If you do plan to enroll in forbearance or deferment programs with your lenders, ask questions to be sure you understand all the terms. Good questions to ask might include whether the lender will still assess fees, how interest is calculated, and how the lender will report your account to the credit reporting agencies while it is in the hardship program. Then, try to develop a plan for when the accommodations end. There are guidelines for federally backed loans like mortgages and student loans thanks to stimulus relief packages, but relief options provided by private lenders may vary. Be sure to get all agreements in writing so you have the information you need to build a plan for restarting postponed payments later.
Guard against fraud
With new and sometimes confusing information out there about stimulus checks and small business loans, the environment is ripe with opportunity for fraudsters. The TransUnion Consumer Financial Hardship study found that a quarter of Americans know they’ve been targets of digital fraud schemes related to COVID-19. If someone gets access to important information like your Social Security number, they can wreak havoc on your finances and credit health. Be especially cautious right now with communications related to stimulus checks. Remember, no government organization will ask you to share sensitive information over phone, email or text message. Only use official government websites when submitting information online.
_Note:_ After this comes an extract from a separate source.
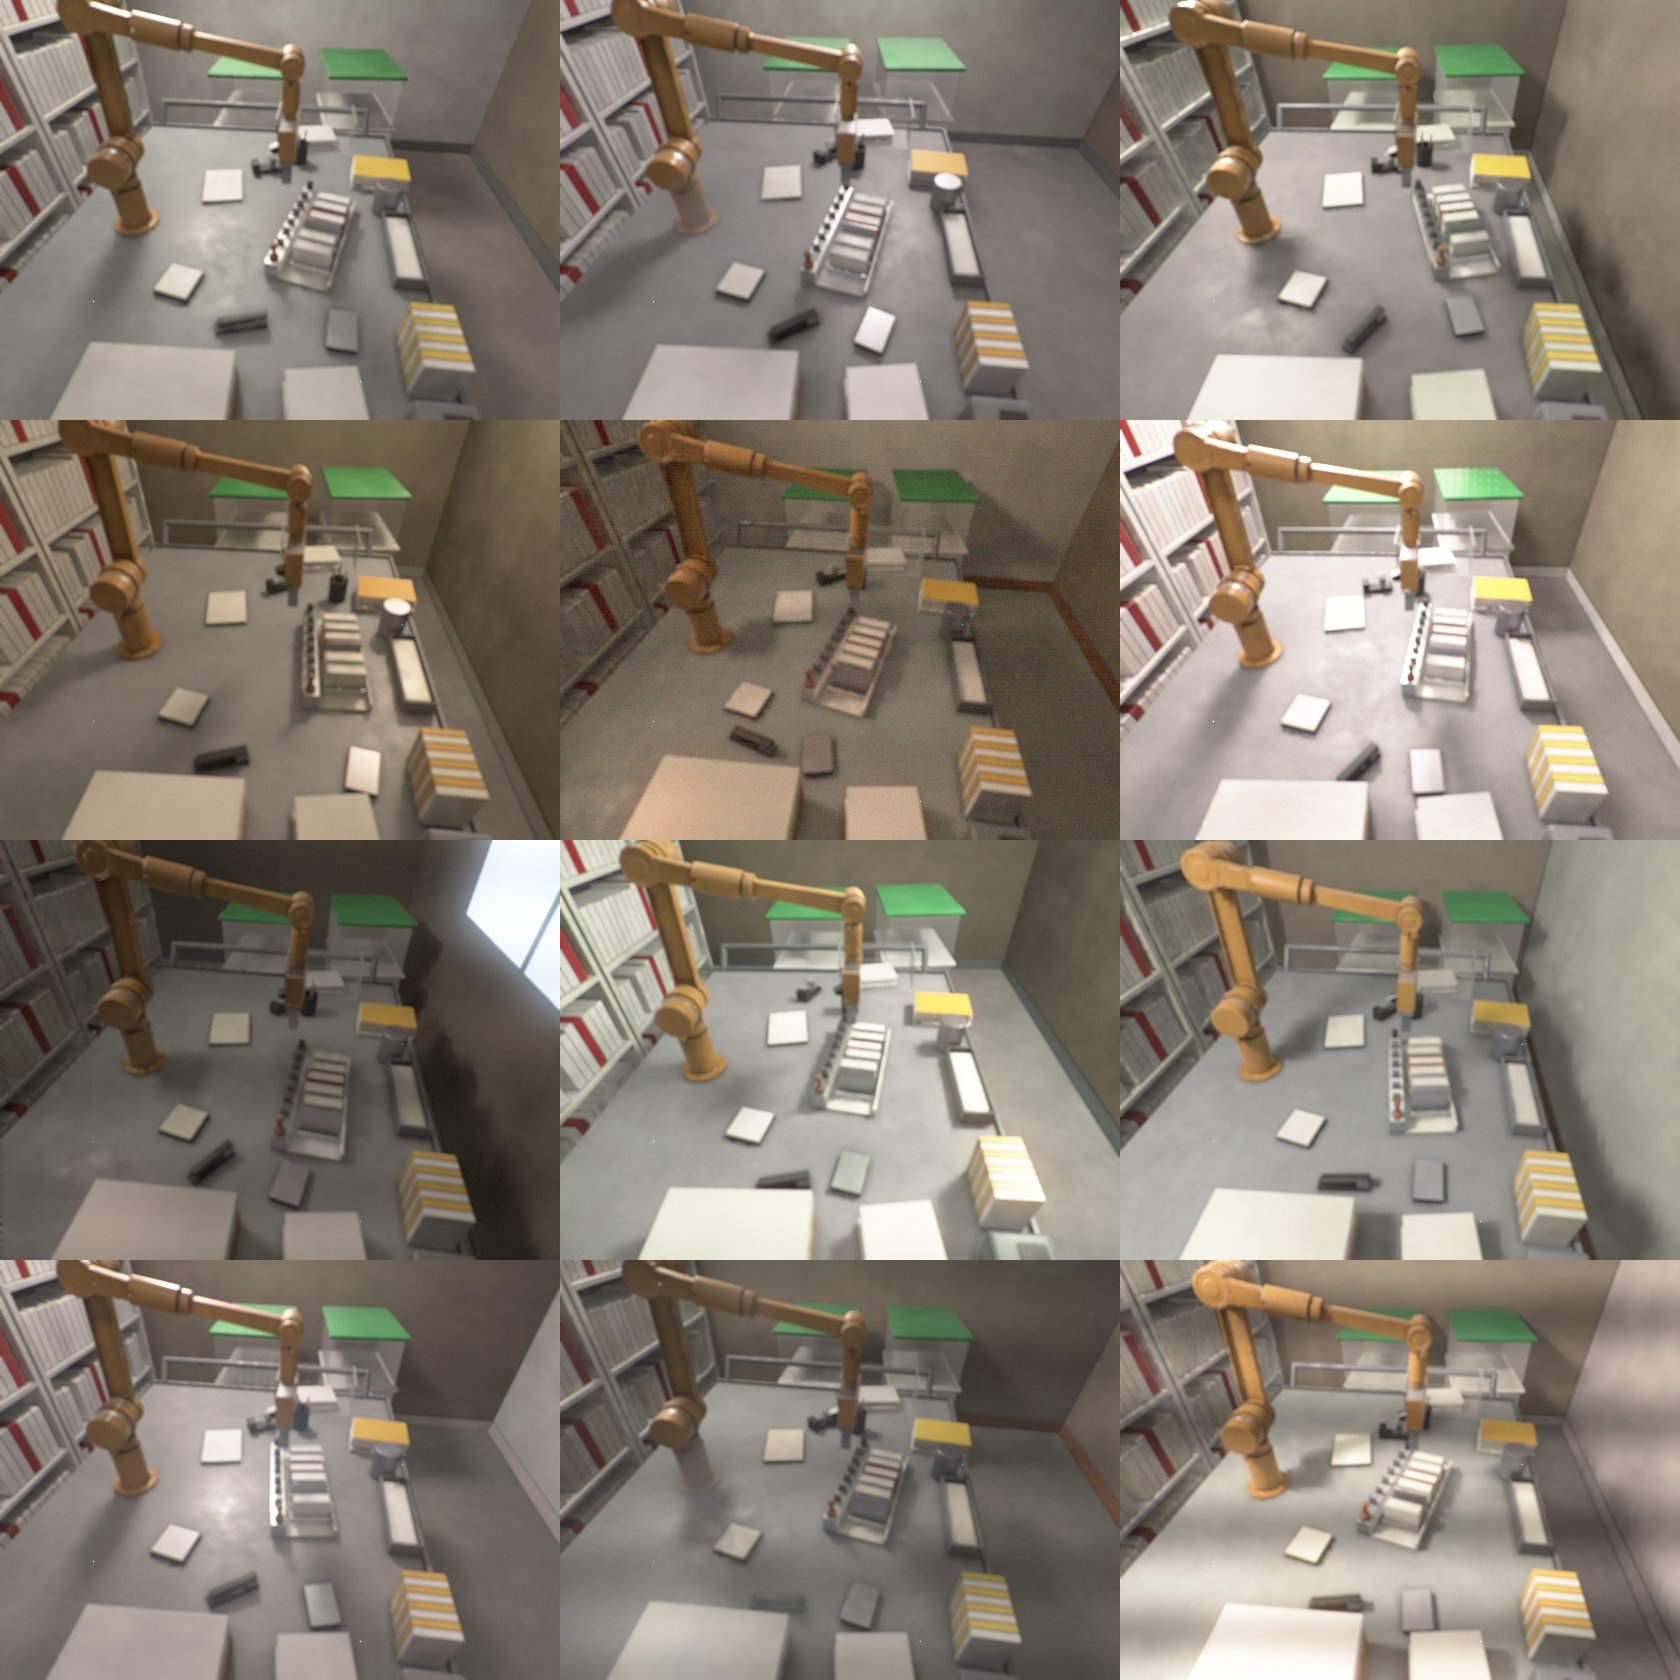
If you don’t plan to apply for new credit anytime soon, you may want to consider freezing your credit. This helps prevent fraudsters from opening new accounts in your name, as a freeze prevents lenders from accessing your credit report after they receive a new credit application. Credit freezes are free, don’t affect your credit score and can be easily lifted whenever you need to do so. You will need to place a credit freeze with each of the three credit reporting agencies separately if you want the most protection.
You also can add a free fraud alert to your credit report if you think you may have been a victim of fraud. A fraud alert does not block potential lenders entirely, but notifies them to take extra steps to verify your identity before extending new credit. If you add a fraud alert to your report at one credit reporting agency, the other two are notified automatically to add one to your report as well.
It’s completely natural to feel frustrated about a lack of progress with your finances, especially if you’ve made sacrifices to build your wealth and credit history. And it’s understandable that many people may feel like all they can do is sit back and wait for the economy to improve. But you don’t have to. You can take proactive action to protect what you’ve built. Establishing consistent, protective habits now can pay off later when we’re all better able to concentrate on growth.